Он поводил пальцем по лежащему на столе под стеклом школьному расписанию.
— Она в соседнем кабинете литературу сейчас ведет у одиннадцатого класса. Да она и сама все расскажет. Ольга Николаевна как раз лет двадцать назад нашу школу окончила.
Поблагодарив бывшего футболиста, я вышла в коридор вместе со звонком на перемену. Широкий школьный коридор взорвался звуком и движением. Никогда в жизни не согласилась бы я работать в школе. Этот хаос передвижений, криков, желаний, симпатий и антипатий, не поддающийся никакому логическому упорядочению, — абсолютно чуждая для меня среда. Слава Богу, мой одиннадцатый класс давным-давно отшумел своими любовными страстями, и с тех пор школа меня оставила в покое и не входила в мое жизненное пространство. Я сегодня, наверное, впервые после выпускного вечера оказалась в среднем учебном заведении.

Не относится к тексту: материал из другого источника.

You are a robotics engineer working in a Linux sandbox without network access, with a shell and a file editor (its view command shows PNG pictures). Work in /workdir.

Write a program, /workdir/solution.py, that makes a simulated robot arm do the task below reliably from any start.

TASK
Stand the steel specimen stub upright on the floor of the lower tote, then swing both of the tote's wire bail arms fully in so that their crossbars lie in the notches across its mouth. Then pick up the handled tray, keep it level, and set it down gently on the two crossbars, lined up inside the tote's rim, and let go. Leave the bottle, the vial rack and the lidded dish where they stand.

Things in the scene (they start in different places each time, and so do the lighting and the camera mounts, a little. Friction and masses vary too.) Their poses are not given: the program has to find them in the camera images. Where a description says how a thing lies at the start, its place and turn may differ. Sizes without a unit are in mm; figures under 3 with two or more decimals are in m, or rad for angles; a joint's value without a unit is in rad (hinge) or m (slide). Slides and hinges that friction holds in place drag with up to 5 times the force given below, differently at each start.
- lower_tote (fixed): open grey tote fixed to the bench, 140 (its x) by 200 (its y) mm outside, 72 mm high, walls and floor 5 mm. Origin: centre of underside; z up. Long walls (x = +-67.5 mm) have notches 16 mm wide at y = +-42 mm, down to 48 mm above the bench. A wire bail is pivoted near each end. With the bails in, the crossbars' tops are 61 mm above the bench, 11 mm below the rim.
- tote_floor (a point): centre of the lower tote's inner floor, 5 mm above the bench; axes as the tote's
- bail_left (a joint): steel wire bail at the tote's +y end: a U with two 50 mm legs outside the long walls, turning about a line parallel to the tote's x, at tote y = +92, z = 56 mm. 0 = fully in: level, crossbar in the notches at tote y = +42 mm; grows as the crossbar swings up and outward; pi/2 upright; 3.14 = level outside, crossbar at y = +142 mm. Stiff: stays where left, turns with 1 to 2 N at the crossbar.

Оглушенная шумом и мельтешением перед глазами разнокалиберных ученических тел обоего пола, я едва не упустила вышедшую из кабинета Ольгу Николаевну. Я была уверена, что никогда эту женщину не видела, но ее лицо мне кого-то смутно напоминало. Кого, я так и не сообразила и решила не мучить свою память.
— Вы ко мне? — безразлично-приветливым тоном спросила она меня. — Пройдемте ко мне в кабинет.
Худенькая и невысокая, Ольга Николаевна уверенно рассекала штормящее море школьной перемены, оставляя за собой кильватерный след свободного пространства. Я пристроилась у нее за спиной и с удивлением наблюдала, как изменяется траектория мчащихся прямо на нее учеников, ни один из которых в нее не врезался и даже не задел. Меня же за одну минуту, которую я простояла в школьном коридоре, ожидая Ольгу Николаевну, дважды чуть не сбили с ног.
Наконец мы добрались до другого конца коридора, и Ольга Николаевна впустила меня в свой оазис тишины и спокойствия. Я перевела дух и защебетала свою легенду о журналистке, книжке и т. д.
— Когда это было, восемнадцать лет назад? — переспросила она. — Я тоже окончила эту школу восемнадцать лет назад. Как фамилия вашего героя, может быть, я его знаю?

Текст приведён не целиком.